The 2024 Porto Alegre mayoral election took place on 6 October 2024. Voters elected a mayor, a vice mayor, and 36 councillors. The incumbent mayor, Sebastião Melo, a member of the Brazilian Democratic Movement (MDB), was elected in 2020 for his first term and ran for reelection.

The mayor's term will begin on 1 January 2025 and end on 31 December 2028.

== Background ==
=== 2020 election ===
The last mayoral election in Porto Alegre, held in 2020, resulted in the victory of the lawyer and politician Sebastião Melo in the second round. Melo obtained 370,550 votes (54.63% of the valid votes) against the 307,745 votes (45,37% of the valid votes) obtained by his opponent, Manuela d'Ávila (PCdoB).

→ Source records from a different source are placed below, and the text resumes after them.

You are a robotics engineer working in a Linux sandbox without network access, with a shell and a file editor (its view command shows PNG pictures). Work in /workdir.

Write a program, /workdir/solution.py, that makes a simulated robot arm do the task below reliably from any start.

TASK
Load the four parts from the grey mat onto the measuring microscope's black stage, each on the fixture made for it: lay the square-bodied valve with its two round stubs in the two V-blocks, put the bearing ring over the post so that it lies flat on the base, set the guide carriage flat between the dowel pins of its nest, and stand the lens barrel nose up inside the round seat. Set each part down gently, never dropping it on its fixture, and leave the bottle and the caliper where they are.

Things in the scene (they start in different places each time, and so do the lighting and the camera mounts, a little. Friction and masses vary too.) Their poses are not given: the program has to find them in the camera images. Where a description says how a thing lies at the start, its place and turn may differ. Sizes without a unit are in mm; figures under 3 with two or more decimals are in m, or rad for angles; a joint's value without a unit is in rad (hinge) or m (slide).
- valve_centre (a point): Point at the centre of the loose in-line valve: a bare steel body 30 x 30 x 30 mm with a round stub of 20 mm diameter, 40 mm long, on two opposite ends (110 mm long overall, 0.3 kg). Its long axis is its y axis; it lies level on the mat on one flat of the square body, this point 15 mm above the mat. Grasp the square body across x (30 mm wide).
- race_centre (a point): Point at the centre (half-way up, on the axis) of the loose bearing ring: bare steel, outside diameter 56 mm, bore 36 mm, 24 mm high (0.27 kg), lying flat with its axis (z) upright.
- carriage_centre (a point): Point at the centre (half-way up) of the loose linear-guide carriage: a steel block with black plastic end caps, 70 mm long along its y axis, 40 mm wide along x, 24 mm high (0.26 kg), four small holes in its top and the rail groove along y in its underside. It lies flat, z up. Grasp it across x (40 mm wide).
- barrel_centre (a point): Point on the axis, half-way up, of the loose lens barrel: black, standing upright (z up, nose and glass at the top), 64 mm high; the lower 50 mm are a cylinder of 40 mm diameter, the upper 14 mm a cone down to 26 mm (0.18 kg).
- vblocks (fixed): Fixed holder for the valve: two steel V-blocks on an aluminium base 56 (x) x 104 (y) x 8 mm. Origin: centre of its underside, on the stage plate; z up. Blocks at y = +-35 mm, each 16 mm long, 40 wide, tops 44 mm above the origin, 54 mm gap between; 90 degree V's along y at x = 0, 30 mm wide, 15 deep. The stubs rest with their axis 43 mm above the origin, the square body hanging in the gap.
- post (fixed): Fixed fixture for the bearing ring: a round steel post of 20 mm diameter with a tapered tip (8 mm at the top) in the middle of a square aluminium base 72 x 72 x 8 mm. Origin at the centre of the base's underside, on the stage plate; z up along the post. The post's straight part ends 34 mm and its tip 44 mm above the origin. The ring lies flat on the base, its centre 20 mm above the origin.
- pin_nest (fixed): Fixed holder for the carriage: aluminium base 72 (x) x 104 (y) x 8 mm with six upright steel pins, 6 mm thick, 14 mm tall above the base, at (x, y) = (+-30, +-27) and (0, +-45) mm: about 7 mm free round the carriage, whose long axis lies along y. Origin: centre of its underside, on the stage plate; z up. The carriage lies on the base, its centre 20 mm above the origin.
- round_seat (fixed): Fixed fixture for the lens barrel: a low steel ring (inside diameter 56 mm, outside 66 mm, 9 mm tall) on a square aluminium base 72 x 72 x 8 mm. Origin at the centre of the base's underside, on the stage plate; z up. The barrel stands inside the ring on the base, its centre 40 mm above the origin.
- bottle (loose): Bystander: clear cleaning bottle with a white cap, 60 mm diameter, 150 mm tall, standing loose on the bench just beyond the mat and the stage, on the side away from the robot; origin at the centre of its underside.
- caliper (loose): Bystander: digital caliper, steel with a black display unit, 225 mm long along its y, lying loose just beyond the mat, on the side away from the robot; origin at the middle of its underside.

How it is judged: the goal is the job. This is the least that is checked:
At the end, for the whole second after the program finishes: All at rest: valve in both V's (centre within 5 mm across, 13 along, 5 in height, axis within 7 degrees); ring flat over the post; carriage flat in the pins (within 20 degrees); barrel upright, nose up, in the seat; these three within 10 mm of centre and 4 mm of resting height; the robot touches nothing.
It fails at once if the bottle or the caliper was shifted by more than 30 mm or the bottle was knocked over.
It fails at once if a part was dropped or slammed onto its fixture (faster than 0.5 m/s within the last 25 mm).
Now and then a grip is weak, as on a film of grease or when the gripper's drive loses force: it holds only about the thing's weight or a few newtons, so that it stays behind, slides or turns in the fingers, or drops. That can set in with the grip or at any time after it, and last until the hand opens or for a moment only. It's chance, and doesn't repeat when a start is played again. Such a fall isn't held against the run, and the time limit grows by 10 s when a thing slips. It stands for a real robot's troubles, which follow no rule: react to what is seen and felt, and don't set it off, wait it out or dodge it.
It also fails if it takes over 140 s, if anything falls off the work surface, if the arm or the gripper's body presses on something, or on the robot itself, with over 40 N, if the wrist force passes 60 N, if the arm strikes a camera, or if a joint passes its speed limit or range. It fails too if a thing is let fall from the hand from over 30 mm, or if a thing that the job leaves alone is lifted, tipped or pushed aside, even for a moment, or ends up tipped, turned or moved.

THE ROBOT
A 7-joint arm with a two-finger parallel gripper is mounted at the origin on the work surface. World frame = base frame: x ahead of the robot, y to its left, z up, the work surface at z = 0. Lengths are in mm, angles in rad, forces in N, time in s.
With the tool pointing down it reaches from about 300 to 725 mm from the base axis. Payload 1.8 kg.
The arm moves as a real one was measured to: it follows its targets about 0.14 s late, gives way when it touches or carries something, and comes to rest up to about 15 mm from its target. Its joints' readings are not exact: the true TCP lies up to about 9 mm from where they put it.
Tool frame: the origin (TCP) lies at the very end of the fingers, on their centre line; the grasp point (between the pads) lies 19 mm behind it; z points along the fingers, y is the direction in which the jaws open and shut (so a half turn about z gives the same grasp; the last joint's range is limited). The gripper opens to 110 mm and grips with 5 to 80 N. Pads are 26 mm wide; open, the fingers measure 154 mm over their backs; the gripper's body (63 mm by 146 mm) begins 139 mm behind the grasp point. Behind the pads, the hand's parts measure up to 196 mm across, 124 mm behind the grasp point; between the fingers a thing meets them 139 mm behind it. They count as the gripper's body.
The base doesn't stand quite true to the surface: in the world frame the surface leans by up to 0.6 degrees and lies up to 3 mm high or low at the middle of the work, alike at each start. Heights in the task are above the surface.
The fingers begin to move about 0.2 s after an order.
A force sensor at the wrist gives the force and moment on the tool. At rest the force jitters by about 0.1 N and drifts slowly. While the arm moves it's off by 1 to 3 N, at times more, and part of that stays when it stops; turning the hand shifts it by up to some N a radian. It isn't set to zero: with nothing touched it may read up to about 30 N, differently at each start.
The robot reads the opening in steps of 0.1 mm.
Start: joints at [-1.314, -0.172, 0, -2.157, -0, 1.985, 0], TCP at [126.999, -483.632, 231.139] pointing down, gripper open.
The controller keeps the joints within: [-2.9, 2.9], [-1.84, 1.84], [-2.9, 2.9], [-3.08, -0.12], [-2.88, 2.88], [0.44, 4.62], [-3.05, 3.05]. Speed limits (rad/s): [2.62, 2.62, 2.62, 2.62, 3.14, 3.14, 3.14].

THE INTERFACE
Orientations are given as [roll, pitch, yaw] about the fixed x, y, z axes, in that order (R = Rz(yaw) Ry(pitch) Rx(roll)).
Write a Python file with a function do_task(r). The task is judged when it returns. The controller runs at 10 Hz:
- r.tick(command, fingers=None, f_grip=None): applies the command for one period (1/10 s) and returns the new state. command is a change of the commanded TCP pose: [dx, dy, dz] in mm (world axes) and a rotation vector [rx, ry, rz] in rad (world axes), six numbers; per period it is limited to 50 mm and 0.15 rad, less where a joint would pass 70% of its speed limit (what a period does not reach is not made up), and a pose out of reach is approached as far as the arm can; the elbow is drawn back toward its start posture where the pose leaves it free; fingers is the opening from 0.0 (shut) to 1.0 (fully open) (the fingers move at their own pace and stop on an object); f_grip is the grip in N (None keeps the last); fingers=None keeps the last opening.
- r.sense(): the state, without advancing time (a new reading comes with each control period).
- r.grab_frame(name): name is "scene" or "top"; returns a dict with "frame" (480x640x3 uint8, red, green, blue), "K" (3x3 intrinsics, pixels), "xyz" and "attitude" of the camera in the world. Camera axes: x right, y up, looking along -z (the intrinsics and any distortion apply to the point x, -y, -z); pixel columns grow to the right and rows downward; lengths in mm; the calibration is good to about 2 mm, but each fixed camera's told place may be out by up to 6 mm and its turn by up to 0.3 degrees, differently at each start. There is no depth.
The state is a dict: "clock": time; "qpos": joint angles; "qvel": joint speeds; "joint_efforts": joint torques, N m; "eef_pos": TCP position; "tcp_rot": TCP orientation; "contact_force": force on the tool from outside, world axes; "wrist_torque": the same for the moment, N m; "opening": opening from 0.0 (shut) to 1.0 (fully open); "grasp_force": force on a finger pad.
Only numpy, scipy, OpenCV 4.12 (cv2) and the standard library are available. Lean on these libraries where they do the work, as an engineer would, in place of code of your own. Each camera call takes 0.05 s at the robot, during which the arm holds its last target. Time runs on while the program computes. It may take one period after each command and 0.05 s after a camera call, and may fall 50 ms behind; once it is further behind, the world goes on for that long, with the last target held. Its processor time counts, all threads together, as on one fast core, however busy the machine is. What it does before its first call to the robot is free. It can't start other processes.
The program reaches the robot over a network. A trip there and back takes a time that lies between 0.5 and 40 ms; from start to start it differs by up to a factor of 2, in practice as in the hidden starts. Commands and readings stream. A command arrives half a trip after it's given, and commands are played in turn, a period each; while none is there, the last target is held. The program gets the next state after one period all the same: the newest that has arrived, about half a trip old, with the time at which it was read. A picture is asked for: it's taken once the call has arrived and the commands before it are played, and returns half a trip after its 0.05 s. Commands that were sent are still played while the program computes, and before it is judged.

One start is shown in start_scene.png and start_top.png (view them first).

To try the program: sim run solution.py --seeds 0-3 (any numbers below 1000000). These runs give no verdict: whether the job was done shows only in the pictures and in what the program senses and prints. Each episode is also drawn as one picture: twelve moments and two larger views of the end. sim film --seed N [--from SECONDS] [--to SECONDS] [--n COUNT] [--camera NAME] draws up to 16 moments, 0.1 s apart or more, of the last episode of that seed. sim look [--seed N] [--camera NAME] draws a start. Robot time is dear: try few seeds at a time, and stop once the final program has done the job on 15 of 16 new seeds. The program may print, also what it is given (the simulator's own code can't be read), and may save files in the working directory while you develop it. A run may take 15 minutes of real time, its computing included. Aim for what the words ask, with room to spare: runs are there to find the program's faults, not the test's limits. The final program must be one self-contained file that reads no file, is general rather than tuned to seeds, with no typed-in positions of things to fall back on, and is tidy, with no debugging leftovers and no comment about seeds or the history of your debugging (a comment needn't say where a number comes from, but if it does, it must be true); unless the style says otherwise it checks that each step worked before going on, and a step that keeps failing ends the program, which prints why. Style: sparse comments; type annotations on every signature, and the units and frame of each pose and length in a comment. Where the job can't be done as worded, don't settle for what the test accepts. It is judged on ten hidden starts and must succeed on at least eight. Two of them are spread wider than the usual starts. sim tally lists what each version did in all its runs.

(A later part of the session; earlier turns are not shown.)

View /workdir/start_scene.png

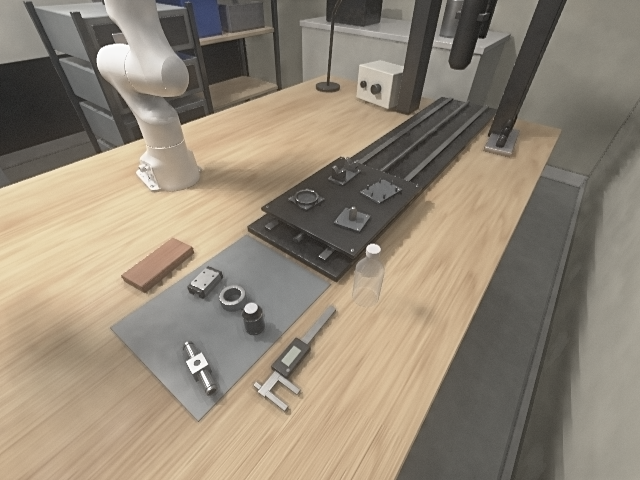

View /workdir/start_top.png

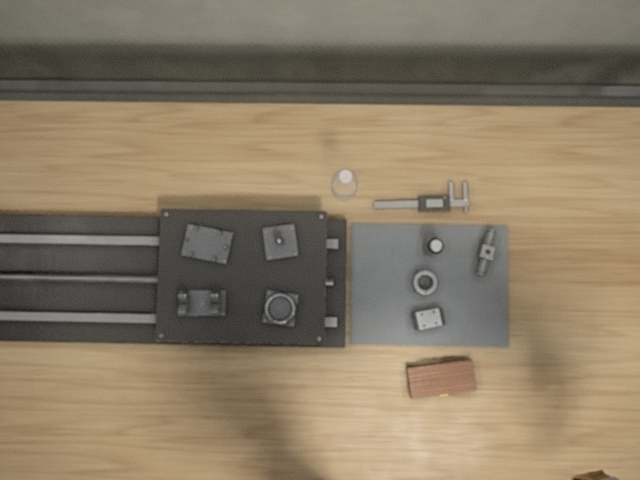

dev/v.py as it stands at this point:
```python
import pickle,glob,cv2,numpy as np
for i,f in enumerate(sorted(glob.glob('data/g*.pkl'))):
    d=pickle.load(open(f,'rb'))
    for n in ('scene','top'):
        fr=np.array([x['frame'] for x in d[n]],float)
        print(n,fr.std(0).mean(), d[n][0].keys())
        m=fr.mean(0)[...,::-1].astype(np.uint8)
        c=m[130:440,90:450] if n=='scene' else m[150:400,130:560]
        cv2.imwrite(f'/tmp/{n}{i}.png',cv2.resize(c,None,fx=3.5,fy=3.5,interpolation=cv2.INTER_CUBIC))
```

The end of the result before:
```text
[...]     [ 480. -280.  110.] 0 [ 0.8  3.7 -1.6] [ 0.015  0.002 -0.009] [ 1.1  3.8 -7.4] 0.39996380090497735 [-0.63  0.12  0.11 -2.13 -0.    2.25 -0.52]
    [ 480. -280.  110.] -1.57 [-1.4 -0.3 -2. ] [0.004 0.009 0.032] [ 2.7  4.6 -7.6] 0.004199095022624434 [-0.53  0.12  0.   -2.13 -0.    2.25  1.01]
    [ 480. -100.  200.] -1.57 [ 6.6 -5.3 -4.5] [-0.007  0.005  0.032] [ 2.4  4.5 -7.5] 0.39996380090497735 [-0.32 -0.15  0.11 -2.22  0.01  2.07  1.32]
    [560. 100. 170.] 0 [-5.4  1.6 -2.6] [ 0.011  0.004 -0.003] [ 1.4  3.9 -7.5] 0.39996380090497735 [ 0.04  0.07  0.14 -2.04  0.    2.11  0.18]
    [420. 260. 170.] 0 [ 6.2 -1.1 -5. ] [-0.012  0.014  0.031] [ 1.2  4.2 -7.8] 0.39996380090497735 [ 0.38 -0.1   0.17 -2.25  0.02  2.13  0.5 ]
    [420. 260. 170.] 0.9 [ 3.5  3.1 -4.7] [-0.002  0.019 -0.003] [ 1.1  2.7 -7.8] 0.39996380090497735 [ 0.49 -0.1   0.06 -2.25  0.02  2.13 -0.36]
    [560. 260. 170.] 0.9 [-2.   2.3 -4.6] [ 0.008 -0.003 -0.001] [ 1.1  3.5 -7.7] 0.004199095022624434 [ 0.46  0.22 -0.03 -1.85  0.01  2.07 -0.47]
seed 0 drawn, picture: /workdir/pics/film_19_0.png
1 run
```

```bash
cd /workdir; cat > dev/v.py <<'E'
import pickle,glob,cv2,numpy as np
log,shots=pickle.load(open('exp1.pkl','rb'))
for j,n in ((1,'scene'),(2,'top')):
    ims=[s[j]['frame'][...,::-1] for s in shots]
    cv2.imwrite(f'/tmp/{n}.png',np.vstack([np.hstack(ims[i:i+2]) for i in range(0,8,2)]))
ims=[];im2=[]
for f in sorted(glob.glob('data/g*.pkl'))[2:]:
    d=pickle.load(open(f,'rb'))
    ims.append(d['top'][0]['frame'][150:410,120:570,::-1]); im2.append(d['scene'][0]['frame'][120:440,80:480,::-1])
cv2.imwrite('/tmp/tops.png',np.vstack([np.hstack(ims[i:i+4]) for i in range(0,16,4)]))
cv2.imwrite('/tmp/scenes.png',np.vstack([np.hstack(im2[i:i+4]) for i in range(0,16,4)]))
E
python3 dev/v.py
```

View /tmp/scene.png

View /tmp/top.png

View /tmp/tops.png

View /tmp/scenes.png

=== Approval ratings and 2024 Rio Grande do Sul floods ===
In a poll conducted in the end of March 2024, Melo's government was approved by 58% of the citizens of Porto Alegre, making him the front-runner in most of the election scenarios. However, after the 2024 Rio Grande do Sul floods that happened in the end of April to May, that also affected the city of Porto Alegre, his lead in polls may be contested. One of the main themes of the 2024 elections will be the reconstruction of the city that is still flooded. The city's protection against floods are responsibility of the mayor of Porto Alegre and during the electoral campaign, his opponents may question his leadership and decisions that've been taken by his government during the floods.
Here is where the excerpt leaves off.